In M&A, it is best to execute quickly but for 1 critical workstream
Assimilate, don’t just integrate
I believe M&A deals focus on successful integration but not complete assimilation. Let me explain.
Synonyms for integration include assimilation but also addition and combination.
Synonyms for assimilation include integration but also the words absorption and adaptation and incorporation and adjustment and acclimatization. Those are juicy words that go way beyond the meaning of integration.
The idea of adding two companies together, or combining two companies, does not invoke the visceral reaction that absorption and adaptation do, in my opinion.
Research says that M&A’s often fail. But what do they fail at exactly? Who defines success or failure? Do they fail at legally combining two companies – or whatever legal deal structure they intended? Not typically. Do they fail at achieving synergies? Probably often. Do they fail at integration? That depends on whether the goal is to add / combine or to adapt / acclimatize. I would imagine the real goal is capturing sustained value. It is hard to prove though since less than 45% carry out formal post-deal reviews – so how can they truly know?
What about success or failure from the employee’s point of view? If you queried the employees post integration, they would likely mark the deal as a failure or, at least not successful yet.
According to American University, 59% of M&A deals failed to add value after three years and the average return was negative 17%. 83% of the deals failed to increase shareholder value according to KPMG. And 90% of business leaders involved in major acquisitions said their deals failed to achieve their original objectives per the Hay Group and La Sorbonne.

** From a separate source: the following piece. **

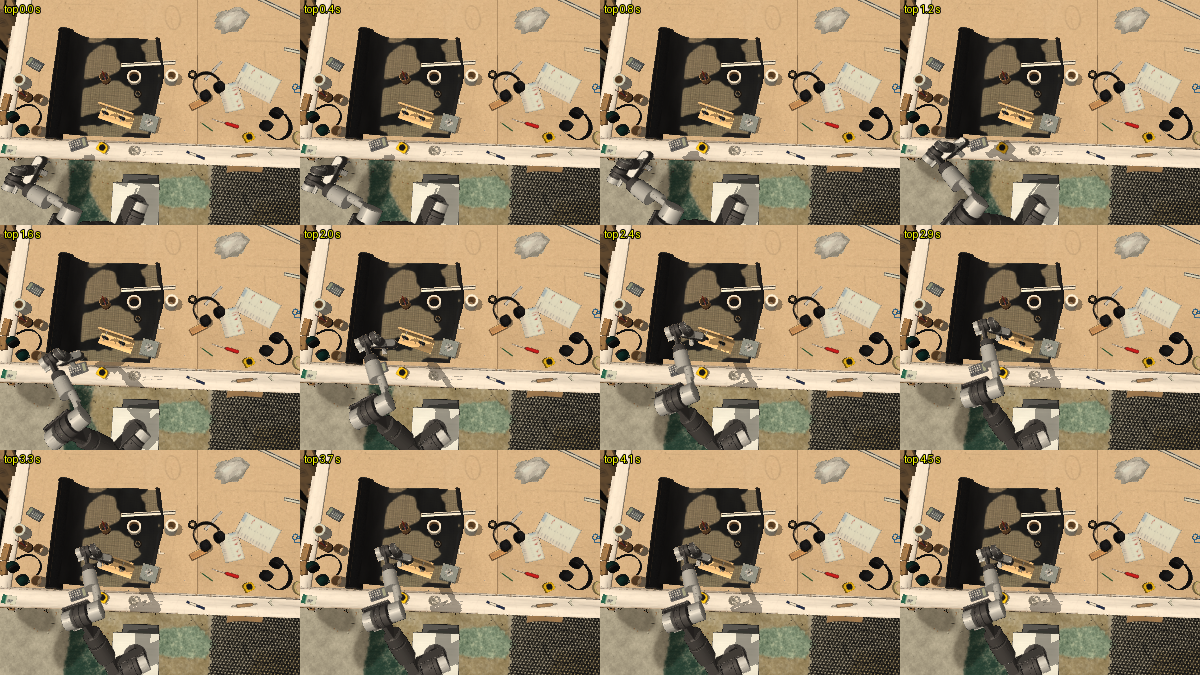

M&A integration is messy and risky and chaotic. The experts agree that a good plan and an experienced, appropriately staffed team can execute core integration workstreams quickly and efficiently. What takes longer, much longer yet delivers THE value of the deal, is true culture change. The typical workstreams in the Integration Management Office (IMO) include Legal, Human Resources, IT, Sales, and Marketing. But if most deals target either transformation or absorption or the best of both or even autonomy, we must deliver beyond the nuts and bolts of integration or what I refer to as the foundational plumbing. Of course, we must get employees onto one email and pay system and into one knowledge base and on the same benefits. We must simplify the IT application architecture and protect the brand and prepare the sales teams with the ability to cross-sell new products and services.
But we rarely go beyond those basic infrastructure necessities – those activities are critical yet don’t drive long term value.
Culture and performance are linked
Culture is broadly defined as the shared attitudes, behavioral patterns, and values that cohesive human groups pass on from one generation to the next.
In the case of a larger established company buying a start up company, you might be looking at a scenario where the future company needs to reconcile:
Agility without sacrificing robustness
Creativity without foregoing consistency
Agency without endangering outcomes
Speed without losing sight of purpose
In the same KPMG research paper cited above, we learn that deals were 26% more likely than average to be successful if they focused on resolving cultural issues, and those acquirers who left cultural issues until the post-deal period severely hindered their chance of deal success compared with those who dealt with them early in the process.
What if we invested in the Organization Change Management and Culture Assimilation Workstream from Day 1 until we achieved predefined targets that prove: absorption and adaptation and incorporation and adjustment and acclimatization? This means the workstream remains, in some capacity, for a period of 12 – 18 months beyond the formal IMO with the objective of capturing sustained value.
It is common to assign culture to the HR workstream. It is also common to include leaders from both companies to serve on the team to address culture risks and opportunities. IMO’s often conduct culture assessments to uncover significant culture and operational risks to closing the deal, but not looking beyond that.
That just isn’t enough if you want to avoid long-term issues with low morale, high undesirable attrition, inefficient or ineffective ways of working and employees who lose their sense of belonging in the new company.
There is a popular phrase that emphasizes the importance of investing in the culture workstream: If we don’t do a good job of managing our culture, the culture will do a poor job of managing us (potentially adapted from Business theorist and psychologist Edgar Schein’s quote).
I say, we are not ‘completing’ the deals. We stand down the Integration Management Office and turn over the reins too soon. When the wounds are still raw, and the shock has not worn off, the work stream leads return to business as usual. We fall short of achieving objectives because we pull the plug too soon.
Employees love being well-led. So, let’s deliver for them and make sure we finish what we started.